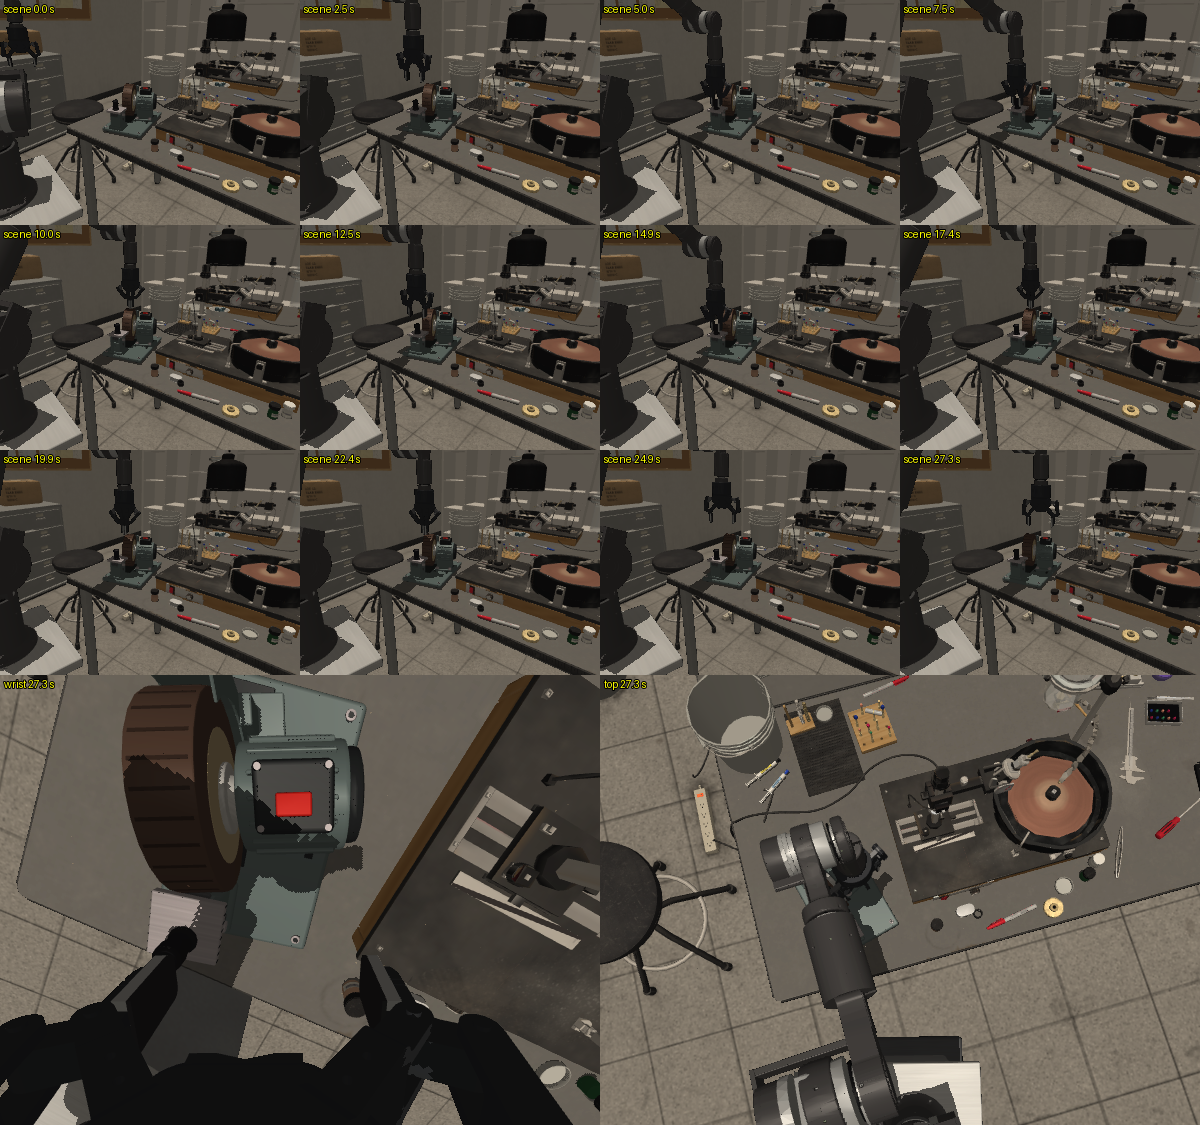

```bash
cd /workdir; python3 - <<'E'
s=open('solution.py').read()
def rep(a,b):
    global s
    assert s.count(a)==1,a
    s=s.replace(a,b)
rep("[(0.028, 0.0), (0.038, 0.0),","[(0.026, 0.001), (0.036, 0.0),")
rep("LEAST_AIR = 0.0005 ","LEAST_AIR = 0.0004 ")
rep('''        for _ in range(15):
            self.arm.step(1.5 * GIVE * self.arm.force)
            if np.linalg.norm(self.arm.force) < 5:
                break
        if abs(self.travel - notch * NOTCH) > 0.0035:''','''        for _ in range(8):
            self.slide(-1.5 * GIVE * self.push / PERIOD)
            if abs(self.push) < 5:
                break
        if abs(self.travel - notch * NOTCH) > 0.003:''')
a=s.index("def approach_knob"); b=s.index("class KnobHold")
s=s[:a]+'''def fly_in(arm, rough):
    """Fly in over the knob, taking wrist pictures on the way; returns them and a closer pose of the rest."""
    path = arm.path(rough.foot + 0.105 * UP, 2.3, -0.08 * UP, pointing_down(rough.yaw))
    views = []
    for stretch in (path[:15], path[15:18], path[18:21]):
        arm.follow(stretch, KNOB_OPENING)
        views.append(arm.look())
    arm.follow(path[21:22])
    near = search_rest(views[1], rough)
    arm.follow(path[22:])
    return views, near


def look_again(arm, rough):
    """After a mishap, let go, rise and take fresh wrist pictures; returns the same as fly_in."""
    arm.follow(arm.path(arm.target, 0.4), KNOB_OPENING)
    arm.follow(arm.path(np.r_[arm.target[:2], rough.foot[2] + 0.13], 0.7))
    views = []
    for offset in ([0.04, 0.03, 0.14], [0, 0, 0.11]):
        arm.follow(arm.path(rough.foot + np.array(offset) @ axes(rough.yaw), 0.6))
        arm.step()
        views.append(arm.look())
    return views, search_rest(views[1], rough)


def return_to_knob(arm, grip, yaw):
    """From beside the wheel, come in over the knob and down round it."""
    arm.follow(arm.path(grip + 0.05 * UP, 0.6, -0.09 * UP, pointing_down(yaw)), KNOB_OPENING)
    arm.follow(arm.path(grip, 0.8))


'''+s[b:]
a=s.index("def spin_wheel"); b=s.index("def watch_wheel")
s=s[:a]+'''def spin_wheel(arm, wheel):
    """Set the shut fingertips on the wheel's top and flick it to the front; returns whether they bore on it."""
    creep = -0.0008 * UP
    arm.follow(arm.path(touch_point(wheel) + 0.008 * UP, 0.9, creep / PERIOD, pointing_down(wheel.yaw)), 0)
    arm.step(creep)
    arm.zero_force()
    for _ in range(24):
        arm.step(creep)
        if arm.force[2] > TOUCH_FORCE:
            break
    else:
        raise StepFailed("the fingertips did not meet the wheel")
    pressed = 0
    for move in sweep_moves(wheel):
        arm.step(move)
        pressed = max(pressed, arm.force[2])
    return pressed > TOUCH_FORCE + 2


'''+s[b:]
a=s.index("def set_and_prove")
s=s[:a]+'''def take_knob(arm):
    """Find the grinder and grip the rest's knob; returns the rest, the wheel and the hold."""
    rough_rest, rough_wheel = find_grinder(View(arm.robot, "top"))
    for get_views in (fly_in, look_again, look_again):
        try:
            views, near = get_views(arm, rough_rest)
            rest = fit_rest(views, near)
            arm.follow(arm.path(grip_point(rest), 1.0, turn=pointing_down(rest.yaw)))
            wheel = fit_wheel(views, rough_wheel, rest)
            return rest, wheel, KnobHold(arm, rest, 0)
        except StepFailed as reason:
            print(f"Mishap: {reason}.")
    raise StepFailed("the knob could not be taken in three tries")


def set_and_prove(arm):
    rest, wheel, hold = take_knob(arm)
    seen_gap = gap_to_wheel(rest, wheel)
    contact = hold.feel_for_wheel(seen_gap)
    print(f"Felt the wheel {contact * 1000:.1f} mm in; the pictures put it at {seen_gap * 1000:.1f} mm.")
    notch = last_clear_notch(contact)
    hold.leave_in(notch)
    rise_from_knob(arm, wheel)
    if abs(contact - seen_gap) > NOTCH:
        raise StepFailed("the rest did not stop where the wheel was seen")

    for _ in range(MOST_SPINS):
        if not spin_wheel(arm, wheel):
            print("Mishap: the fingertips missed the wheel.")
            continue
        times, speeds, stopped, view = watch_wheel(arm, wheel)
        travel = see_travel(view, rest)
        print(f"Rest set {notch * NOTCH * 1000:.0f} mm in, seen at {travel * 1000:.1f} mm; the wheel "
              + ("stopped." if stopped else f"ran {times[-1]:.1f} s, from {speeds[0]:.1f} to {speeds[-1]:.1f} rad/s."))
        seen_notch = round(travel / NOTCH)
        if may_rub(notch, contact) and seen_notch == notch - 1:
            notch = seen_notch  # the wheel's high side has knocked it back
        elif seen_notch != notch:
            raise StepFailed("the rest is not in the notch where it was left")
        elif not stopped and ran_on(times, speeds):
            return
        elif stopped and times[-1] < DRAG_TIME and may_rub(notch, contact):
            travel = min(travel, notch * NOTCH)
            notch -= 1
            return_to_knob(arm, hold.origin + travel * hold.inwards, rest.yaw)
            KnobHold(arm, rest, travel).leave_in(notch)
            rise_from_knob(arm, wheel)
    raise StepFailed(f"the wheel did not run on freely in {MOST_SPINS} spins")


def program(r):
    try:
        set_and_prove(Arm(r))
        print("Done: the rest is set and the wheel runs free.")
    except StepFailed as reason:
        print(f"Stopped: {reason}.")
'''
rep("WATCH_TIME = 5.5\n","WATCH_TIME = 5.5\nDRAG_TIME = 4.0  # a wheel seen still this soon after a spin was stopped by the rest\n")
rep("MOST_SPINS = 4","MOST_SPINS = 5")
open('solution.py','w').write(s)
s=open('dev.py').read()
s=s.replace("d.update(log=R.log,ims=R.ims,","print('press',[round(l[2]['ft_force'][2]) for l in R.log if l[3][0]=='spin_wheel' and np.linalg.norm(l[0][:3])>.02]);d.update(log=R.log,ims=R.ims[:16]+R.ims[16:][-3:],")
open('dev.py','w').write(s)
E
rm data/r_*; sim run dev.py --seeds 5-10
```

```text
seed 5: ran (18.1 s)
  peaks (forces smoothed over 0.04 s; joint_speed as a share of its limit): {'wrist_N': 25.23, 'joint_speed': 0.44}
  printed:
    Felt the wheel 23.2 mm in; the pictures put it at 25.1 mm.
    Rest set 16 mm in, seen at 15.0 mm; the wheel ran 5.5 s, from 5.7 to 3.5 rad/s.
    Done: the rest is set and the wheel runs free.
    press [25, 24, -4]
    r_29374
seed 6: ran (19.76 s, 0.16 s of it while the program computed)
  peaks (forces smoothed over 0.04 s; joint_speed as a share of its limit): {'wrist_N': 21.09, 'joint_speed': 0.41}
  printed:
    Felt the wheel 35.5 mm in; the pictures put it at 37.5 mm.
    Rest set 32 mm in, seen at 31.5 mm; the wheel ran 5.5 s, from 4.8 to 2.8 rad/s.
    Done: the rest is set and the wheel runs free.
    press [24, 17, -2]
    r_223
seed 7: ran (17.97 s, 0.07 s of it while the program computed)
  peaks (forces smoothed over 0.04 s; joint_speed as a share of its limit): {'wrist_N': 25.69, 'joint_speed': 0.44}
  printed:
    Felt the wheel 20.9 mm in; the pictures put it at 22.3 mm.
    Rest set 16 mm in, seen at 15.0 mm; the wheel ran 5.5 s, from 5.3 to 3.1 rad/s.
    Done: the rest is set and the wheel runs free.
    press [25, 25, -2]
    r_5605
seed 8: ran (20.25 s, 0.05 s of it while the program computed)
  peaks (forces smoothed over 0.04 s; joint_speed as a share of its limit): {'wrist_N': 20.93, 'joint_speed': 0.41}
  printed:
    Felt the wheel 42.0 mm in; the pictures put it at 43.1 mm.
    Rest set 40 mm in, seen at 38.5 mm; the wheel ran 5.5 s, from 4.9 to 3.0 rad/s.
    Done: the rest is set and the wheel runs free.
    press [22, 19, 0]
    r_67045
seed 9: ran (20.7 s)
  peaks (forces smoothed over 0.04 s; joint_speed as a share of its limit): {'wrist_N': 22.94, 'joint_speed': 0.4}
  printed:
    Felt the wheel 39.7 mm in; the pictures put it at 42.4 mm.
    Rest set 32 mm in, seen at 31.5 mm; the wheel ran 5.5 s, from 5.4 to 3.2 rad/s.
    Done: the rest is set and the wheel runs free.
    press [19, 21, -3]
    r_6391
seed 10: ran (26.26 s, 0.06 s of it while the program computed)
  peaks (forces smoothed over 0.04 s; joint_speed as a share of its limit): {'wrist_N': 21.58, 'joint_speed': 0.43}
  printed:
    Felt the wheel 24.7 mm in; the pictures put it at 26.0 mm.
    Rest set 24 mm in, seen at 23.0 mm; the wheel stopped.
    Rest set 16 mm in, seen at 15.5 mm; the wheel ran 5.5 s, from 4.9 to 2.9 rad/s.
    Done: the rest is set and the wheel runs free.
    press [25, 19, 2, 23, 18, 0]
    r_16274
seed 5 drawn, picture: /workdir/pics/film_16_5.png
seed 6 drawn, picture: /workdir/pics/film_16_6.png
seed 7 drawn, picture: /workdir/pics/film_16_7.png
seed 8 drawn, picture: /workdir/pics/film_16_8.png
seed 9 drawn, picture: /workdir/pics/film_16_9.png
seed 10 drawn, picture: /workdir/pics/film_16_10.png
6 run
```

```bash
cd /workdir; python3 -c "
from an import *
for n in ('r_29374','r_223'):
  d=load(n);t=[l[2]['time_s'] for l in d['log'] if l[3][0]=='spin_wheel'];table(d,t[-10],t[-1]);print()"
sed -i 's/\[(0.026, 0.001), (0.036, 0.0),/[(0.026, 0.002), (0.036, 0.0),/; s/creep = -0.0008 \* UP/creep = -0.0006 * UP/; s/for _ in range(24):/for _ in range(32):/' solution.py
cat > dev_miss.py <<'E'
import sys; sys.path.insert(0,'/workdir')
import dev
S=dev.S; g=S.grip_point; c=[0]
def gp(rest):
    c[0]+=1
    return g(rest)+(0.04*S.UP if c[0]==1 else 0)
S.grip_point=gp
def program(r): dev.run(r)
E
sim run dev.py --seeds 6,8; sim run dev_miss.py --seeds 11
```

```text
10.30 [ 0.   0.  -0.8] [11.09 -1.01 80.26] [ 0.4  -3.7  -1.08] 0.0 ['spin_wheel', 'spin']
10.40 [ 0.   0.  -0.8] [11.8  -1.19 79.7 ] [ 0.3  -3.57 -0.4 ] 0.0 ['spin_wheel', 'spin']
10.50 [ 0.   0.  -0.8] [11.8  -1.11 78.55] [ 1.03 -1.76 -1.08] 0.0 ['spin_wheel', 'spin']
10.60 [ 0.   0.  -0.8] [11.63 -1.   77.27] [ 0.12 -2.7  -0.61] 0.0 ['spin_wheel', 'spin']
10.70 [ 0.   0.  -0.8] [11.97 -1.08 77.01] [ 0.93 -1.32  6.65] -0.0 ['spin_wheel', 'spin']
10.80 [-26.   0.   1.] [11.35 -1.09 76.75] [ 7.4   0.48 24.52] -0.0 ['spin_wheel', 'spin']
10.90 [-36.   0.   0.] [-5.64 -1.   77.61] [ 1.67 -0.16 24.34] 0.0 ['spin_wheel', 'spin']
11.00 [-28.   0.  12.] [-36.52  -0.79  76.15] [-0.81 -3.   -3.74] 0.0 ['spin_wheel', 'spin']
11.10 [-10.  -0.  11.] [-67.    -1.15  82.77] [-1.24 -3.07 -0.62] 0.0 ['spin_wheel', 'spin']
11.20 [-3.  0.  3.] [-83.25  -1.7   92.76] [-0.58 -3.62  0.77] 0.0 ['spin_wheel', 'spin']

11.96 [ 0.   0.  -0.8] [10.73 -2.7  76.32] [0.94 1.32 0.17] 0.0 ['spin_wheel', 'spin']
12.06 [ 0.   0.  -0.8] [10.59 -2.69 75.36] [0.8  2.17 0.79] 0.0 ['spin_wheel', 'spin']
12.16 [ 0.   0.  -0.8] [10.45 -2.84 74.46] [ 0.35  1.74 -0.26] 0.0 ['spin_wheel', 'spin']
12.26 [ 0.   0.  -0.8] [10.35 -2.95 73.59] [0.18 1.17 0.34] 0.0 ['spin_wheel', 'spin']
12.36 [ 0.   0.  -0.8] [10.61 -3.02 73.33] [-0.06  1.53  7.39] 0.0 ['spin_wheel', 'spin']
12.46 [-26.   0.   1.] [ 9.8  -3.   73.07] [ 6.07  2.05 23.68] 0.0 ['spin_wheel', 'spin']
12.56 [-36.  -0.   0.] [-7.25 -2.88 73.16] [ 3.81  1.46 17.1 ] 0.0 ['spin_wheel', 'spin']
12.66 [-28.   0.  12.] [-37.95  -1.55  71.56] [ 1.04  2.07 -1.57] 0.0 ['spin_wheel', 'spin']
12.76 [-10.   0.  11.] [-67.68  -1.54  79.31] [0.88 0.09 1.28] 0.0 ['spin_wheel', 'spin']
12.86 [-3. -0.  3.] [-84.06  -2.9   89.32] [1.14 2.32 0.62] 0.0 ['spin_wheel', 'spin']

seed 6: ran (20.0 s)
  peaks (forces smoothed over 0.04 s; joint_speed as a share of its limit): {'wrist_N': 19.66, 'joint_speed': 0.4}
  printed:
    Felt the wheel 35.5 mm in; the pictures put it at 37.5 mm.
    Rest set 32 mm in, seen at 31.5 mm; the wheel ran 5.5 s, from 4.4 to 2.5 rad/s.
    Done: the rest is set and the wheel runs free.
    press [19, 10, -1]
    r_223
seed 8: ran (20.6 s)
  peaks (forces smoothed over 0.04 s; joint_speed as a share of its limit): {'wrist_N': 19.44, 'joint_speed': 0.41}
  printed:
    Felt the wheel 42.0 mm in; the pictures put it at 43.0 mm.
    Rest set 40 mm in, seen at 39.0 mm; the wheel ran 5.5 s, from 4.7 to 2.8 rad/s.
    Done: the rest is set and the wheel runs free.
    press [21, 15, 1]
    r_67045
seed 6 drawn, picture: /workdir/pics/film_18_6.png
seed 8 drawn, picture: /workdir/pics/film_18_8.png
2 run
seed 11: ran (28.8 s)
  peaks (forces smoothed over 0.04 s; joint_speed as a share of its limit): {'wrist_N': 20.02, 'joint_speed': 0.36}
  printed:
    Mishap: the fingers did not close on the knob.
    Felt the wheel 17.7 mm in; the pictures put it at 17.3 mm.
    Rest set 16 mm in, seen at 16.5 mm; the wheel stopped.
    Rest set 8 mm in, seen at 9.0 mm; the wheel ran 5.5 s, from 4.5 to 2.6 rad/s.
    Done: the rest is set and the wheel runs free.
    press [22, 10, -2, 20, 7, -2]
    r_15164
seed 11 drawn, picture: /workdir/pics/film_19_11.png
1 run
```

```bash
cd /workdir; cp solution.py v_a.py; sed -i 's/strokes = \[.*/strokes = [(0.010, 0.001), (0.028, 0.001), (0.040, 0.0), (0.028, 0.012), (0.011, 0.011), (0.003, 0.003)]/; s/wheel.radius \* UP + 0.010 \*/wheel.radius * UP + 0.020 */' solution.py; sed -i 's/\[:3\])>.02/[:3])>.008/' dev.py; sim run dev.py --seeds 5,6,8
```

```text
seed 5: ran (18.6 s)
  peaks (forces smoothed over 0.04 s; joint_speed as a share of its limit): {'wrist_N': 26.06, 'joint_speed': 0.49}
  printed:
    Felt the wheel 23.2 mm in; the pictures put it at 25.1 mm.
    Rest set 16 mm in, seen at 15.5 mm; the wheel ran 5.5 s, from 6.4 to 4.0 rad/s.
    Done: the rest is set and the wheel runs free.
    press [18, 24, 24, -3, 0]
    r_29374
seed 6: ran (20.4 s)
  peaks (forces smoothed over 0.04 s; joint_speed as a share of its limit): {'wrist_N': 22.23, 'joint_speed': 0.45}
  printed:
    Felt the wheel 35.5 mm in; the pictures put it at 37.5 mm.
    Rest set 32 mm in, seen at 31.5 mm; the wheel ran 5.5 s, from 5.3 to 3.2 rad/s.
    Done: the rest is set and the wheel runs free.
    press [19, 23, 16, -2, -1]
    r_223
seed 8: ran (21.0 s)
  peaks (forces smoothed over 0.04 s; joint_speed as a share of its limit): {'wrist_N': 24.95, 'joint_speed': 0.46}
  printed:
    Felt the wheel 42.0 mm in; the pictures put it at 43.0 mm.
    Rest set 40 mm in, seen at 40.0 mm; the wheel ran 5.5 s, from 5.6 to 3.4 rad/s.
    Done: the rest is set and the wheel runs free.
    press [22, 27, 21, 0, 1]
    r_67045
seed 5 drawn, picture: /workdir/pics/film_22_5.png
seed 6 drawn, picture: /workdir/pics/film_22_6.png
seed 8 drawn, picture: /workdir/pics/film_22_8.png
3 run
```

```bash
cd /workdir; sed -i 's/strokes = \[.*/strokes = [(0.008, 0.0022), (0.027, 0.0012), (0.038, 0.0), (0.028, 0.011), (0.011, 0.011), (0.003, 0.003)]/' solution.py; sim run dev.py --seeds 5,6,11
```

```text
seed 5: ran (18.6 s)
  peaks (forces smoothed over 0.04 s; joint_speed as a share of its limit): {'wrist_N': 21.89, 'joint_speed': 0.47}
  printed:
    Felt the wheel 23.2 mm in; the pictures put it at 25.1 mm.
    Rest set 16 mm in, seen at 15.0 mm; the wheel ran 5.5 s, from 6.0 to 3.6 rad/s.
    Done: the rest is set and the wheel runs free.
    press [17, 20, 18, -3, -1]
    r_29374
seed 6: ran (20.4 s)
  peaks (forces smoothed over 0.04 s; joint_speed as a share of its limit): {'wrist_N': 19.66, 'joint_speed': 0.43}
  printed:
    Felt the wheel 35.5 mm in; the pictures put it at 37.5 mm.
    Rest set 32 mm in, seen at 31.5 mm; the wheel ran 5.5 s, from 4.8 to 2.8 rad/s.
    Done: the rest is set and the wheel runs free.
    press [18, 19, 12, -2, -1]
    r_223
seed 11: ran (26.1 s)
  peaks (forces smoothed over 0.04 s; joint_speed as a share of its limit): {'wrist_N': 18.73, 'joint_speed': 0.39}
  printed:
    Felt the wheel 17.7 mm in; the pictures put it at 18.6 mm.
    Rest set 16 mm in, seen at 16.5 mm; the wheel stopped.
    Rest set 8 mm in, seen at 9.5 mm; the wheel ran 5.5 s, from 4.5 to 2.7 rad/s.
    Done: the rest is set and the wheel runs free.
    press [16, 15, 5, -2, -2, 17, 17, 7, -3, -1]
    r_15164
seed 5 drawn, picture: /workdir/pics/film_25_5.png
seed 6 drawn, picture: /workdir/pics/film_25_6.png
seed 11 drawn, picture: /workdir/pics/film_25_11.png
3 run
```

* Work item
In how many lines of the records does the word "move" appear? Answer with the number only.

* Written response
2